Perhaps the LSE's position, a stone's throw from the Goldman Sachs offices on Fleet Street, creates a peculiar micro-climate, but more than 1,000 of our graduating class applied there last year. Not quite all were successful, it is fair to say, but it is clear that Tom Wolfe's "masters of the universe" tag still sticks.
What of the new heroes of the financial markets, the hedge funds and the private equity houses? They are not household names, of course, and most plan to keep it that way. And they are individually small, so they do not figure in the national tables. But they are increasingly active in the market, looking for what we must now learn to call "oven-ready" graduates. Not plump and plucked, you understand - indeed lean and hungry is better - but they typically must offer high-level and targeted skills in financial techniques, which normally means an MSc at least, possibly even a PhD.
These new entrants are prepared to pay well. The LSE's average salary six months after graduating is £25,500, but the range is from zero to £150,000. And it is the small financial boutiques and consultancies that offer the best prospect of early riches.
Overall, this year, the market is buoyant.
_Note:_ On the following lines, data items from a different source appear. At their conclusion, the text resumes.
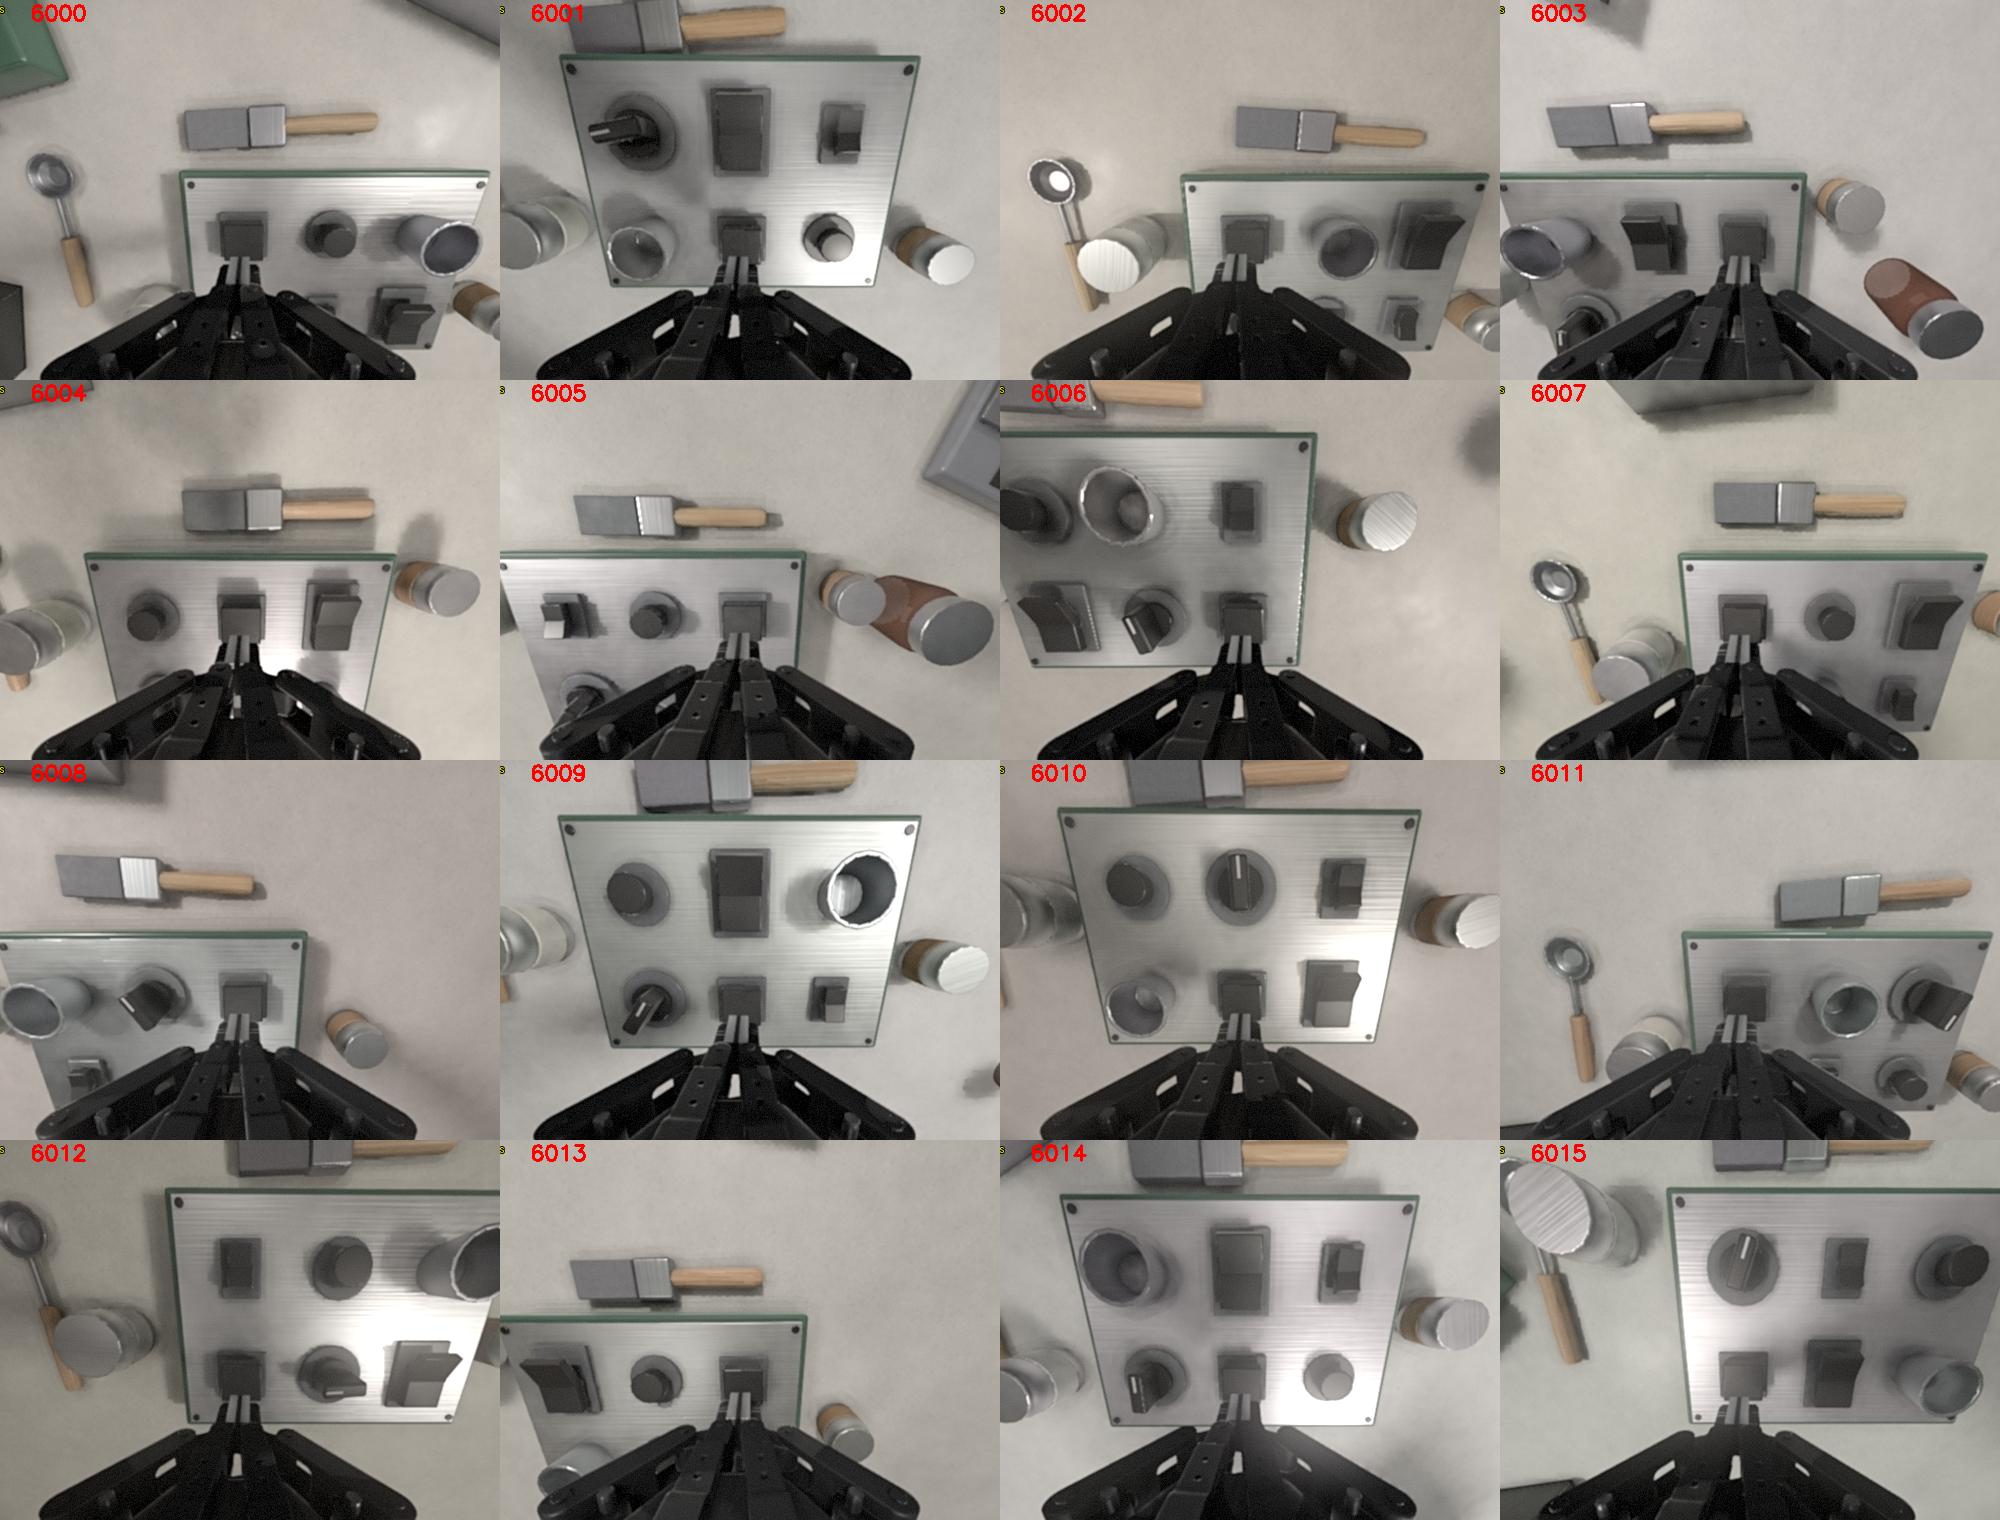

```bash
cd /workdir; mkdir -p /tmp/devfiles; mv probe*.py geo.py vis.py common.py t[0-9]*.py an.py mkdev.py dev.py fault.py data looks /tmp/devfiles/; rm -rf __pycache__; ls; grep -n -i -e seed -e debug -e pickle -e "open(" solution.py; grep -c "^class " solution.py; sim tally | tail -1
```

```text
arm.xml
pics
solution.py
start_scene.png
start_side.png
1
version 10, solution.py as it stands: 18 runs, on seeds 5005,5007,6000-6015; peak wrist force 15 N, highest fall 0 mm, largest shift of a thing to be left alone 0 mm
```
Graduate vacancies are up, and starting salaries too, by better than inflation. But we must remember that by no means all graduates begin in what we call "graduate jobs" - only a minority do so - and in the economy as a whole, unemployment is rising and vacancies falling. I suspect the UK labour market will soften further over the next couple of years, though the Bank of England expects job opportunities in financial services to increase.
Remember, though, that the UK is no longer the only market to consider. More than half of LSE graduates want to work elsewhere. This year, for the first time, there will be an LSE career fair in Beijing for our Chinese graduates. With the renminbi on the rise, maybe they will begin to push up our average starting salary.